You may ask, "When should I do reversals?"  The answer is quite simple: you should do reversals on every day when you do not shoot!  You should also do them after (or at least on the same day as) any physical exercise, e.g. running/swimming/weight training etc.  This way, you always keep your archery muscle balance.  Most exercises work on big muscle groups, whereas reversals help to keep the little archery muscle groups in trim.


2.  Rigid Rope/Strap Shooting Exercise 

The longer rope is used for this exercise, which is used to supplement your normal skill/shooting practice.

 Shooting with the rigid rope offers the following benefits:

This exercise can help to cure long-term bad habits/faults  in your technique, and is also an excellent training aid for beginners and developing archers because it helps to teach the correct way to shoot before bad form develops.

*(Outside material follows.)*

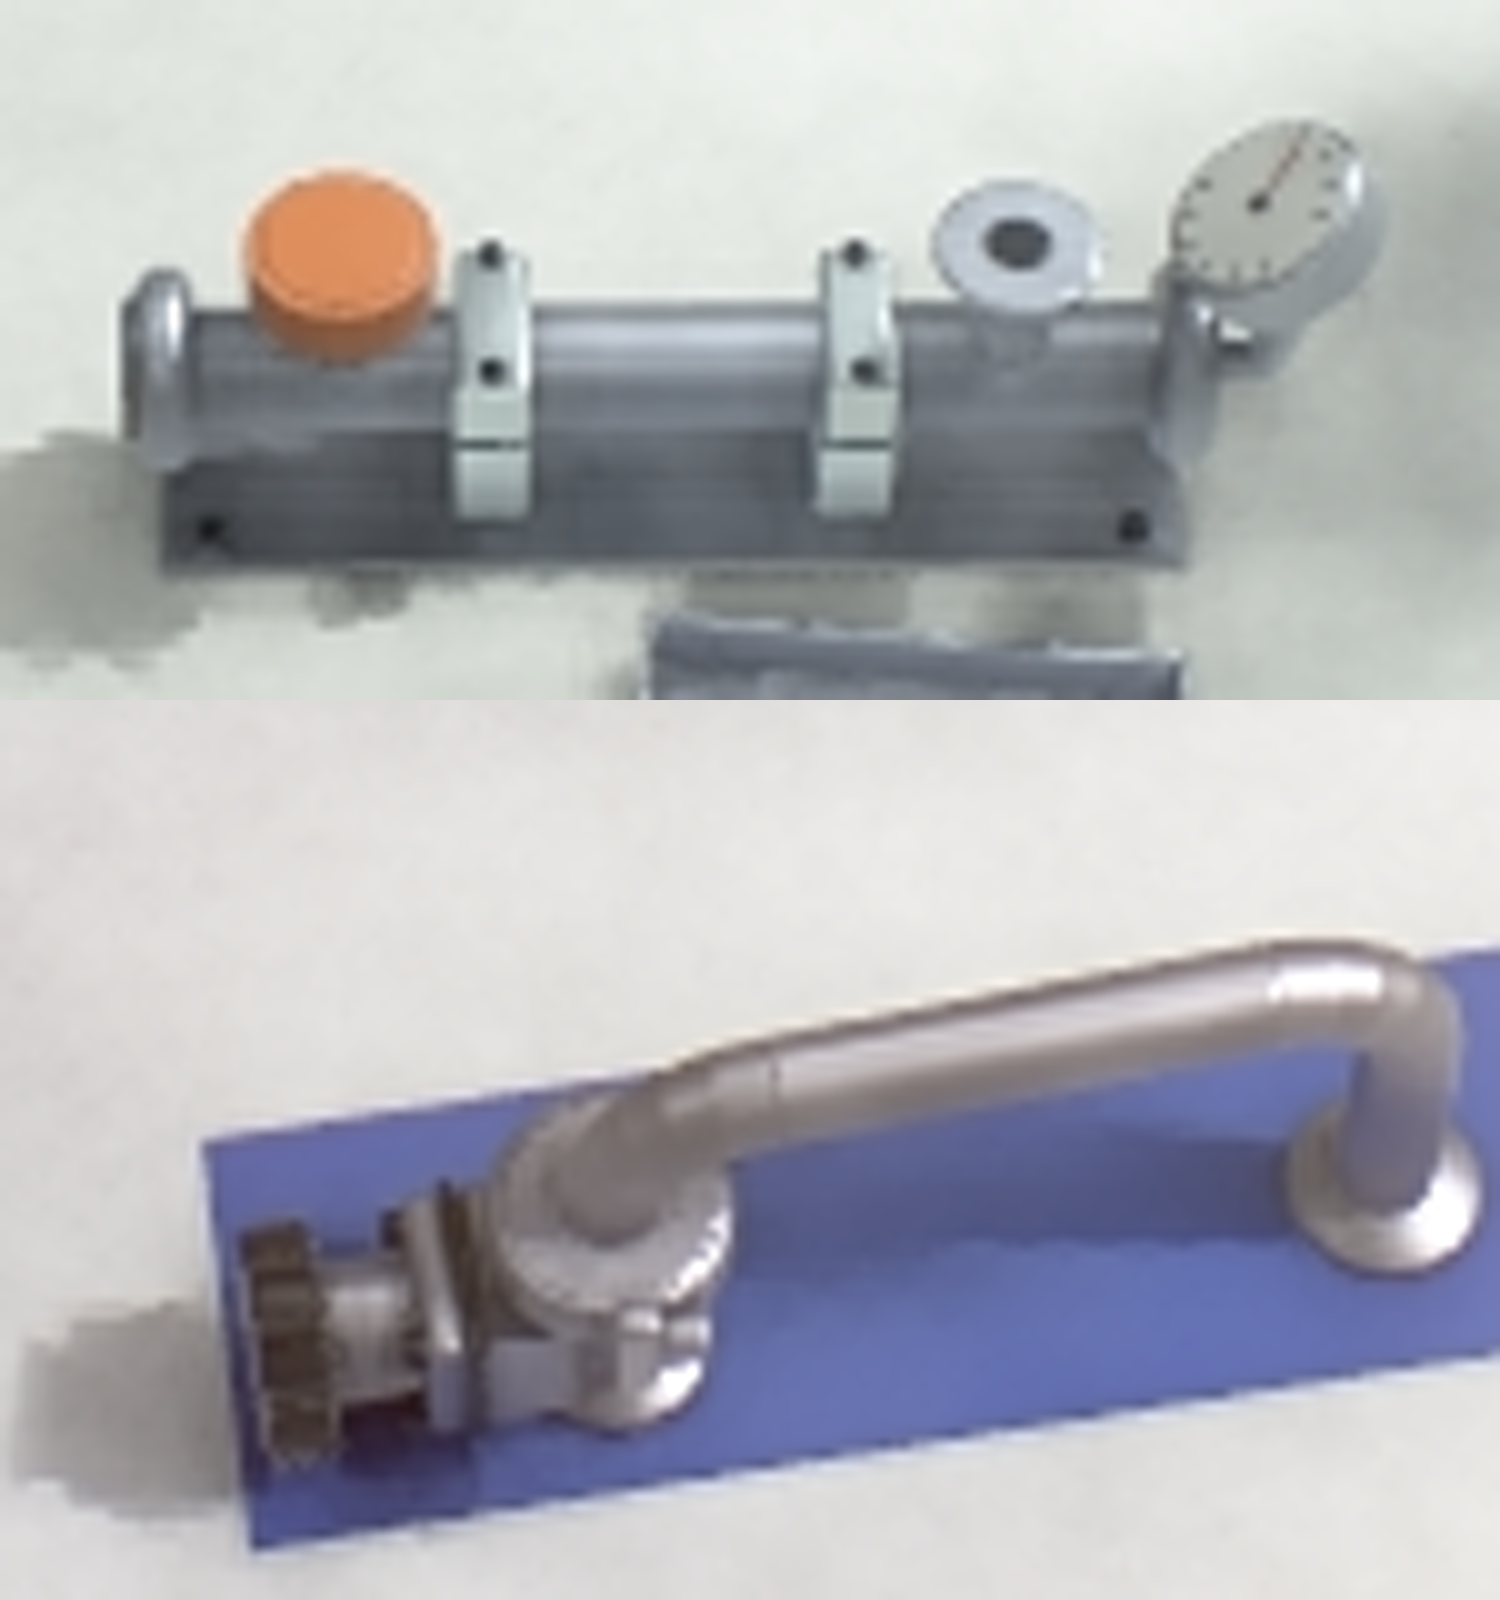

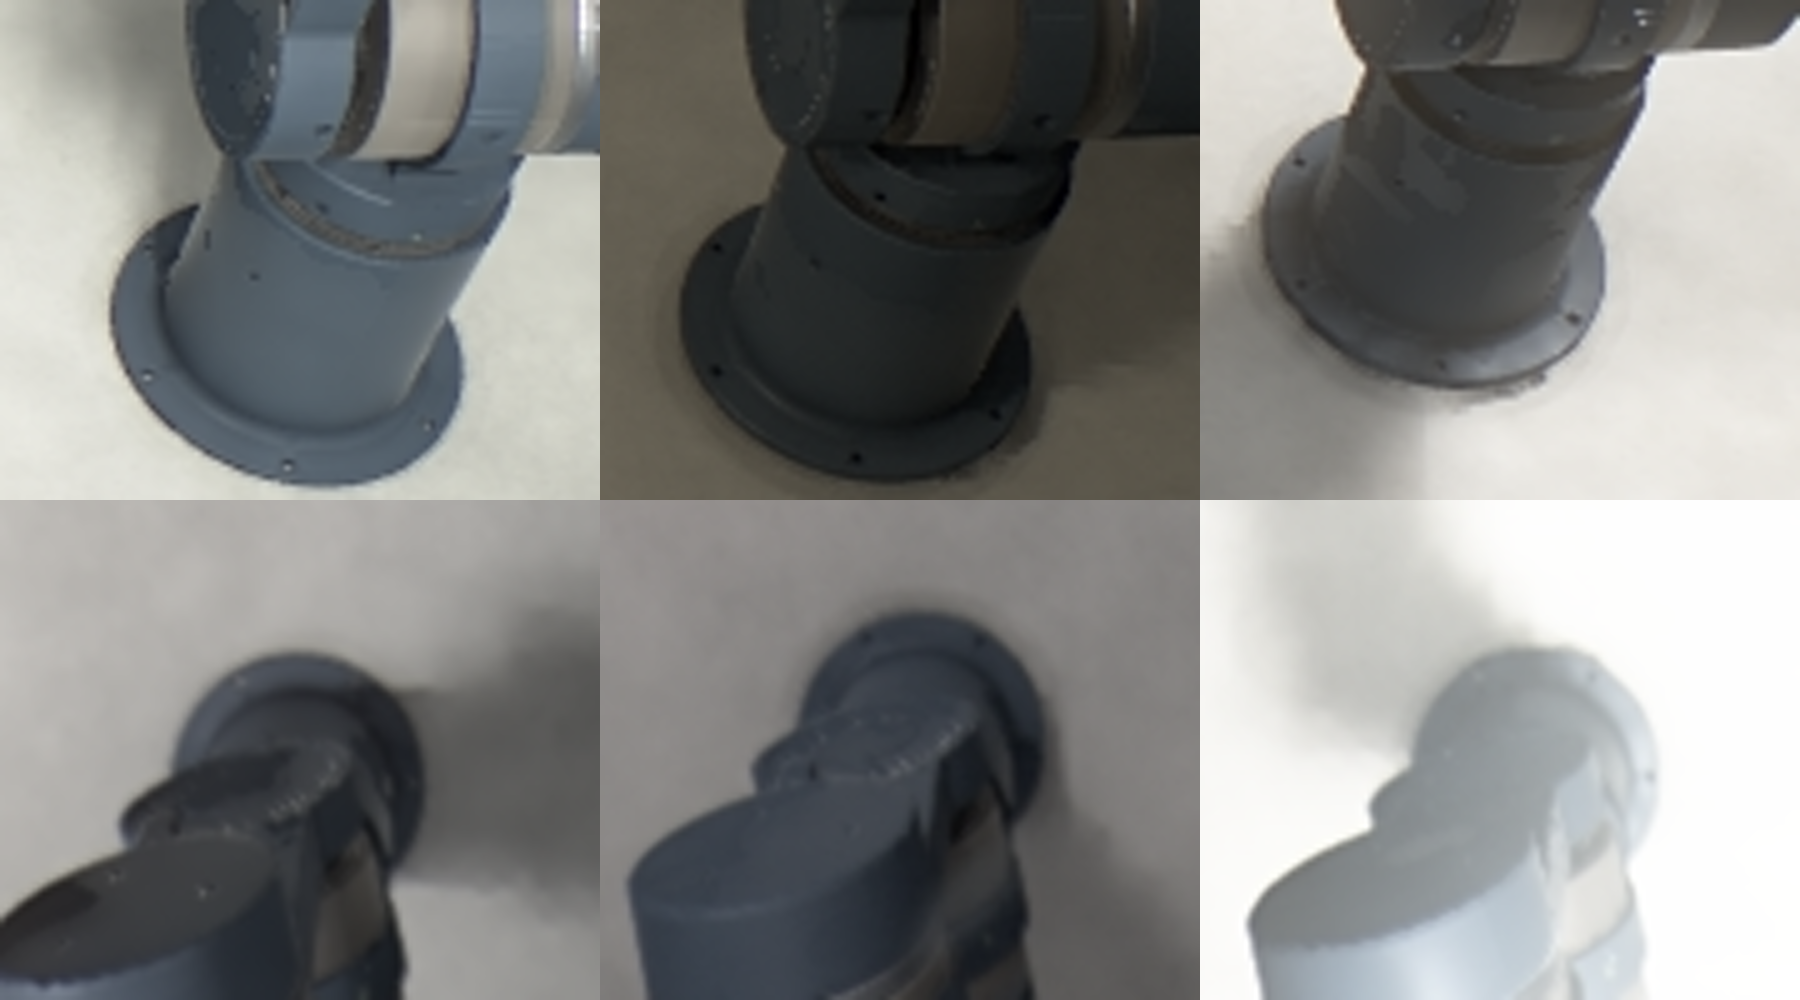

The Basics of Shooting with the Rigid Rope for Recurves (NOT FOR COMPOUND BOWS)

Load the arrow in the bow and position the cord above and below the nock.  Draw back using the fingers and aim as normal.  Draw through the clicker and release the bowstring.


 How to analyse the feedback of the release:

If you have shot the bow with this training aid correctly, you will obtain a fine feedback from your front arm and drawing arm:

Front arm - your bow arm and bow hand will stay in line with the target after the shot.  If your bow arm moved to the right (right-handed archer), more attention to your bow arm/shoulder alignment is required; i.e. more muscle groups should be engaged on your bow side of your body.  You must visualize REACHING towards the target bale as well.  This is integral to the BEST technique.  Ask your coach for information on how to do this.

Drawing arm - your drawing arm should remain stationary or move back slightly after the shot.  If your drawing arm moved forwards and collapsed, you have not maintained sufficient strength in your scapular region (sometimes called "back tension").  To correct this you need to engage more with your scapular muscle group to draw the arrow through the clicker; i.e. you should feel that you are pulling past the clicker not just to it.